KASSEL ap ■ Ausländische Frauen und Mädchen dürfen nicht in ihre Heimatländer abgeschoben werden, wenn ihnen dort eine Genitalverstümmelung droht. Das entschied der Hessische Verwaltungsgerichtshof in Kassel in einem gestern veröffentlichten Urteil. Im konkreten Fall hatten zwei 17 und 8 Jahre alte Schwestern aus Sierra Leone gegen ihre Abschiebung geklagt.

Sie waren 1998 zusammen mit ihren Eltern und ihrer älteren Schwester nach Deutschland eingereist. Nachdem das Verwaltungsgericht einen Asylanspruch und einen Anspruch der Klägerinnen auf Abschiebungsschutz nicht anerkannt hatte, zogen die beiden vor den Hessischen Verwaltungsgerichtshof. Die Richter entschieden, bei den Klägerinnen lägen die Voraussetzungen für einen Abschiebungsschutz vor. Beiden Frauen drohe bei einer Rückkehr in ihr Heimatland eine zwangsweise Beschneidung, die mit großen Qualen und schwerwiegenden körperlichen und seelischen Folgen verbunden sei. Diese Praxis sei in vielen anderen afrikanischen Staaten extrem weit verbreitet, heißt es in der Urteilsbegründung. In Sierra Leone seien 80 bis 90 Prozent aller jungen Frauen und Mädchen betroffen.

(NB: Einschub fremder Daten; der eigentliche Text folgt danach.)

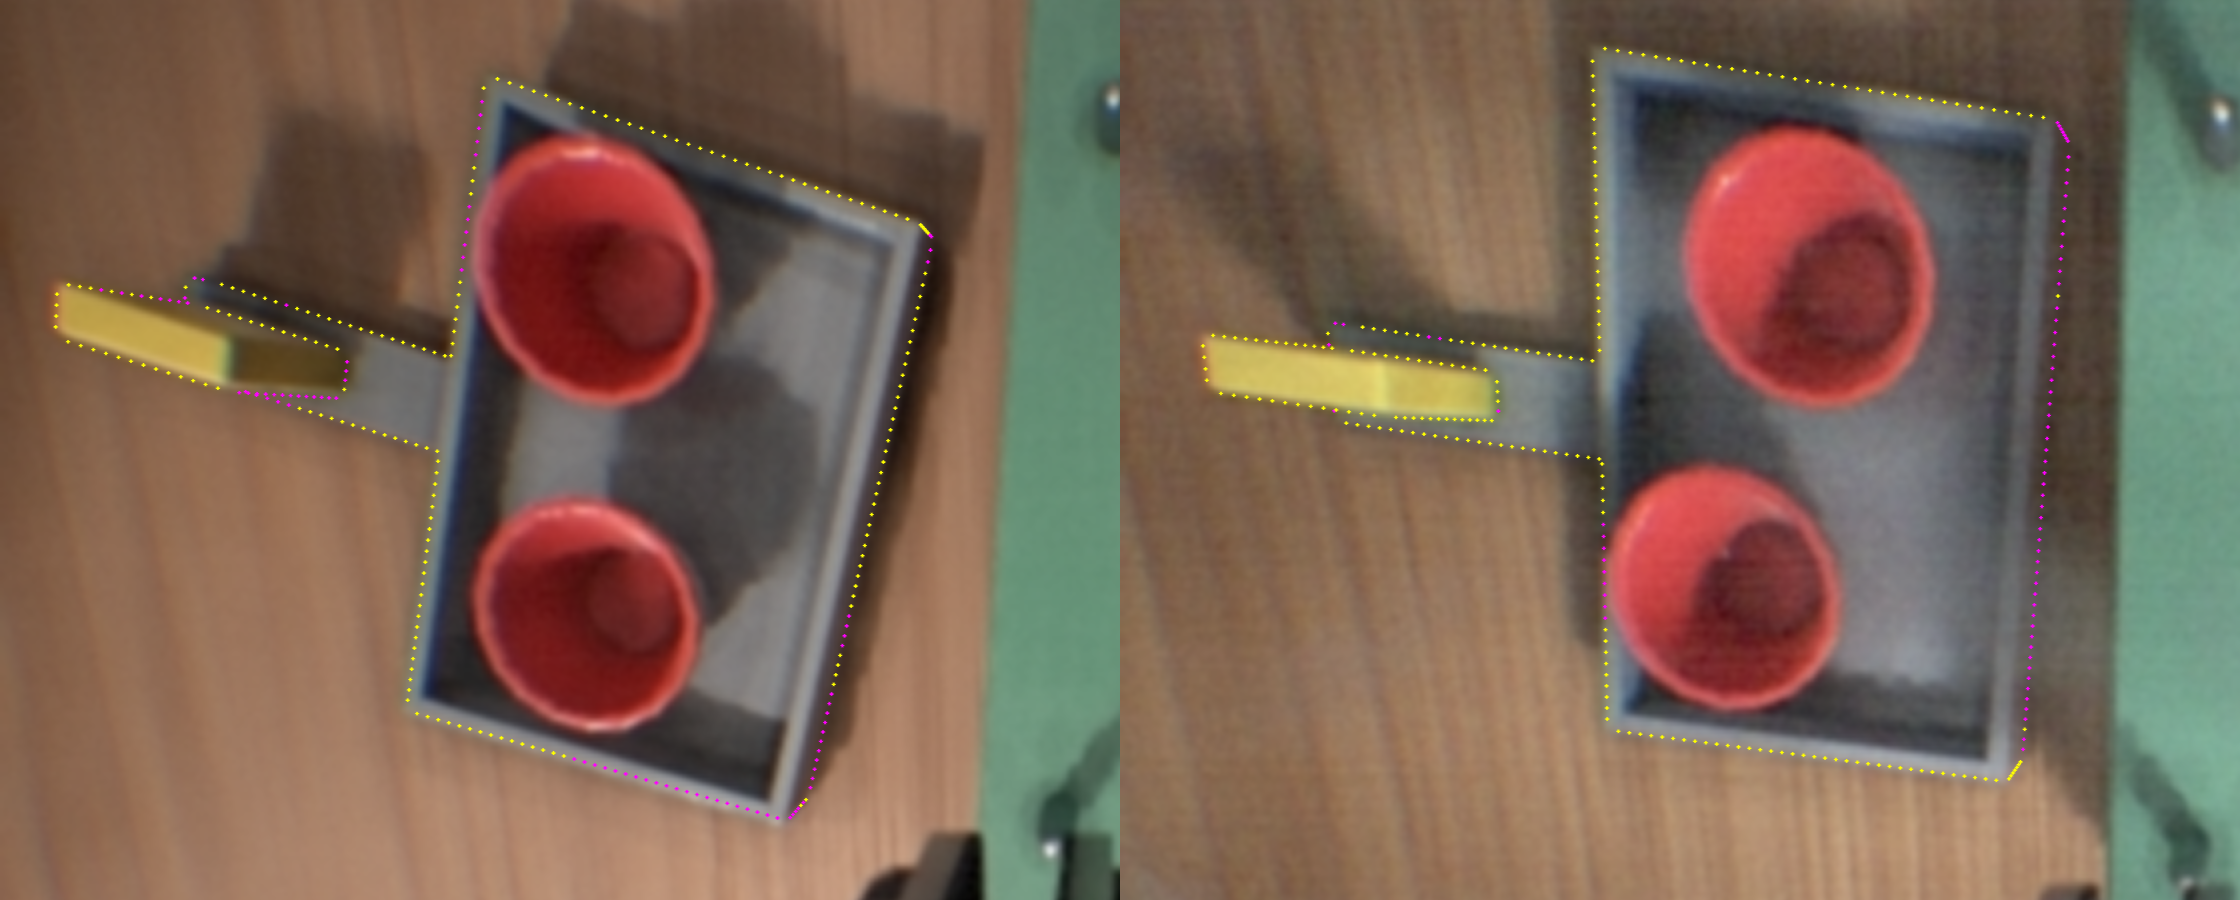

Wie das Gericht in seinem Urteil weiter ausführte, handelt es sich bei der zwangsweisen Beschneidung zwar nicht um eine staatliche Verfolgung, die ein Asyl rechtfertigen würde. Allerdings schütze das Aufenthaltsgesetz unter bestimmten Voraussetzungen auch vor einer Bedrohung von Leben und Freiheit durch nichtstaatliche, private Akteure. Die Revision gegen das Urteil wurde nicht zugelassen. Dagegen können das Bundesamt für Migration und Flüchtlinge oder der Bundesbeauftragte für Asylangelegenheiten beim Bundesverwaltungsgericht in Leipzig Beschwerde einlegen.